11. Record review of Policy titled Informed Consent dated 08/1980 and revised 11/2018 shows all consents need to be explained, signed and dated. Email chain documented 08/12/21 from educator from corporate office forwarded to the facility and the Patient Access Manager from Parent facility gives the "OK" for verbal consent but does not define to procedure or process needed and there is no change to the policy noted.

B. On 11/09/21 at 10:00 am during interview with Chief Nursing Officer and Quality Specialist (S(Staff)1 and S2) who confirmed, "the facility has been using verbal consent since August 2021 as per the main office. The facility did not make changes to the policy. To my knowledge (CNO) this has not been addressed in the Governing Body."

C. On 11/09/21 at 1:34 pm during interview with Patient Access Manager (S4) who confirmed, "It came about because of percentages of covid-19 (an illness caused by a coronavirus called SARSCov2 that can be transmitted through contact with another person who has the virus) positive patients that were 30-40 percent in this area. Hospitalizations were increased and patients were overflowing in the Emergency Room and staff was also having high covid numbers. The facility went to the process of adopting a "verbal consent" process. The patient or family member is asked to provide verbal consent. The decision was made by corporate legal offices and risk management that was discussed with regional and corporate office. The decision was adopted in late August and it was implemented. I am not aware of how long it took to implemented. I was not provided an actual policy but there were discussions about making sure patients are aware of the "verbal consent". It is done with the patient in front of them and they provide the form if it is requested. I reached out to the corporate office to ask if there has been a policy written but have not received a response. We will make changes within 24 hours"
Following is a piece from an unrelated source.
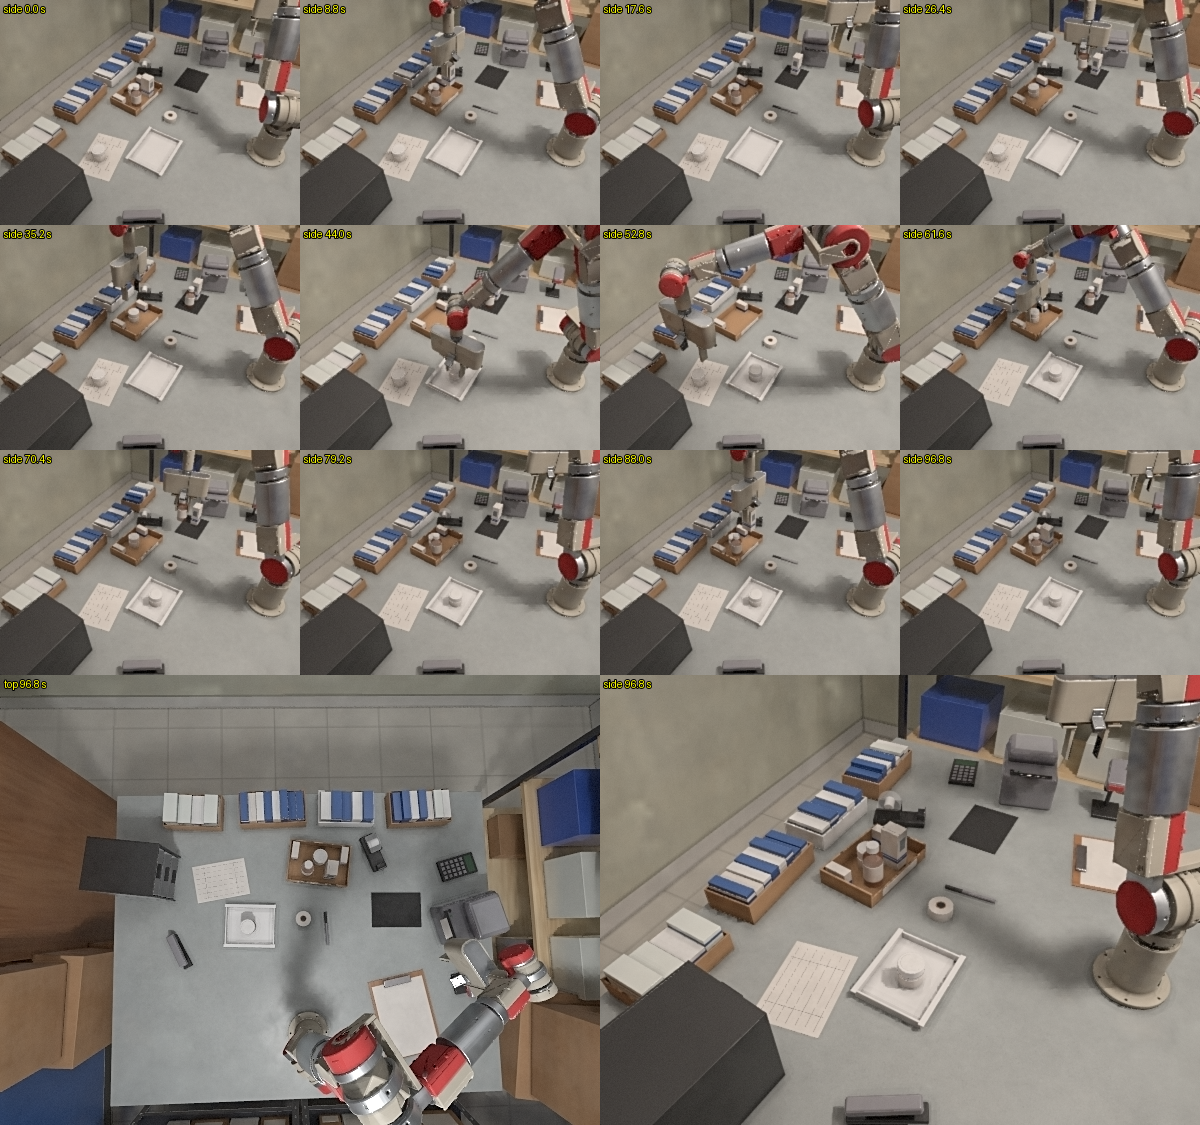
QAPI GOVERNING BODY, STANDARD TAG

Tag No.: A0308

Based upon record review and interview the facility failed to ensure that the Quality Assessment Process Improvement (QAPI) committee reported to the governing body about waiver for the verbal consent of a patient. This failed practice is likely to result in inconsistent care of patients .

The findings are:

A. Record review of the Quality Assessment Process Improvement (QAPI) committee meeting minutes revealed no
documentation of a verbal consent waiver presented in the quality committee meeting in September or October 2021.
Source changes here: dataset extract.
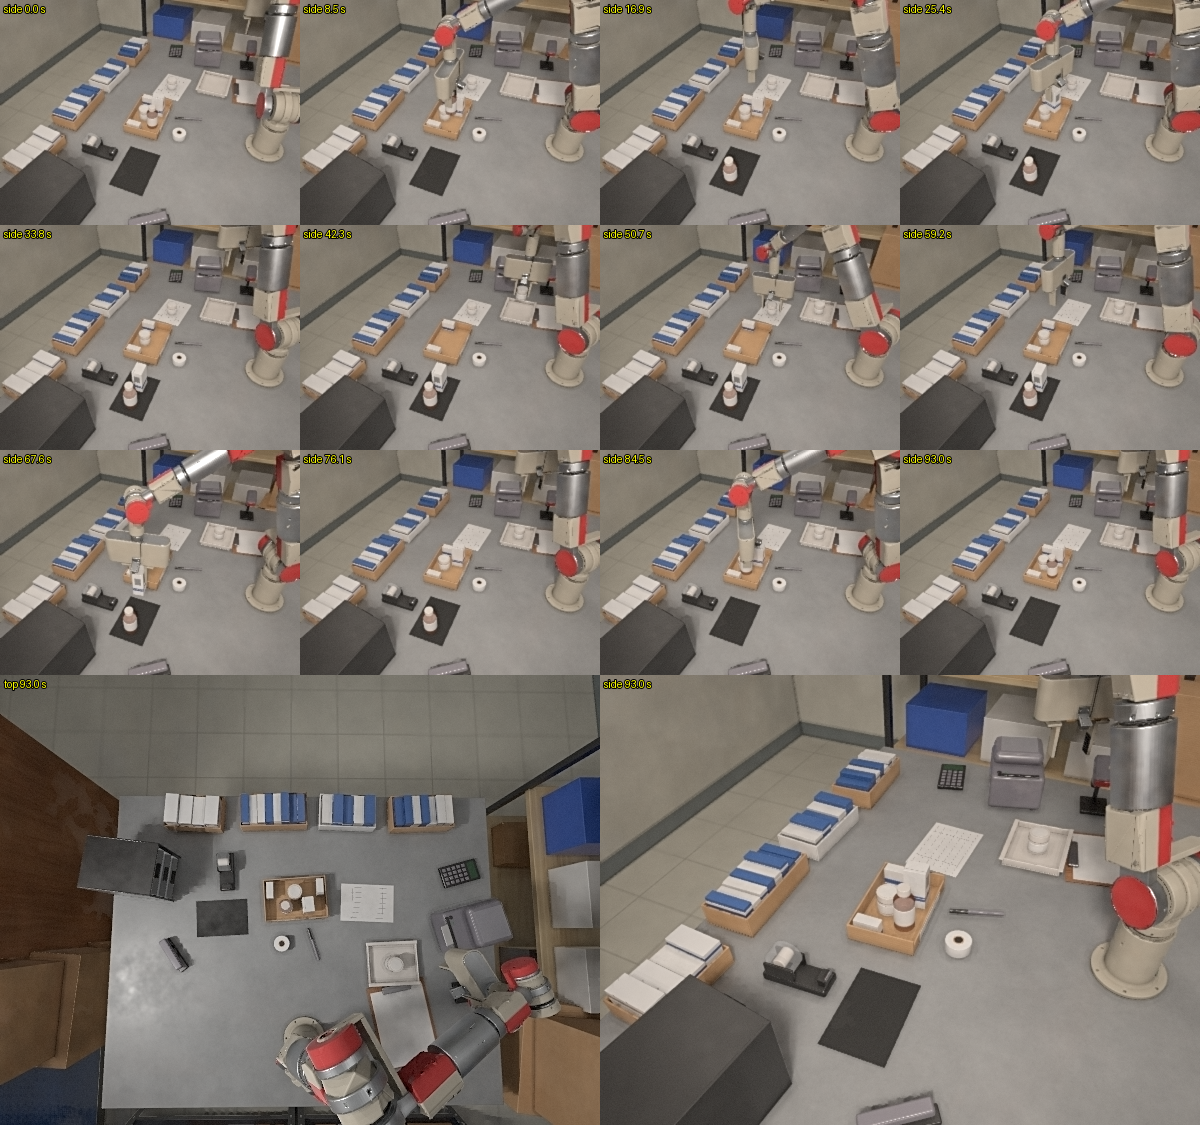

B. On 11/09/2021 at 11:43 am during interview with S(Staff)3 (Director of Operations) confirmed that the verbal consent waiver was not addressed in the QAPI or Governing Body Committee Meeting.

DISCHARGE PLANNING PROGRAM REVIEW

Tag No.: A0803

Based on record review and interview the facility failed to ensure that discharge plans are responsive to the patients post-discharge needs when discharged home for 1 (P(Patient)#3 out of 10 patient records reviewed. This failed practice is likely to cause patients to be discharged without the proper instructions to care for the patient at home.

Findings are:

A. Record review of P(Patient)#3 medical chart revealed, on 9/15/2021 at time of discharge the patient did not receive instructions on what to do in case of an emergency or who to contact if the patient had complications while at home.

B. On 11/09/2021 at 3:00 pm during interview with S(Staff)#1, confirmed that the facility uses five different computer systems and programs that causes inconsistencies in the discharge process.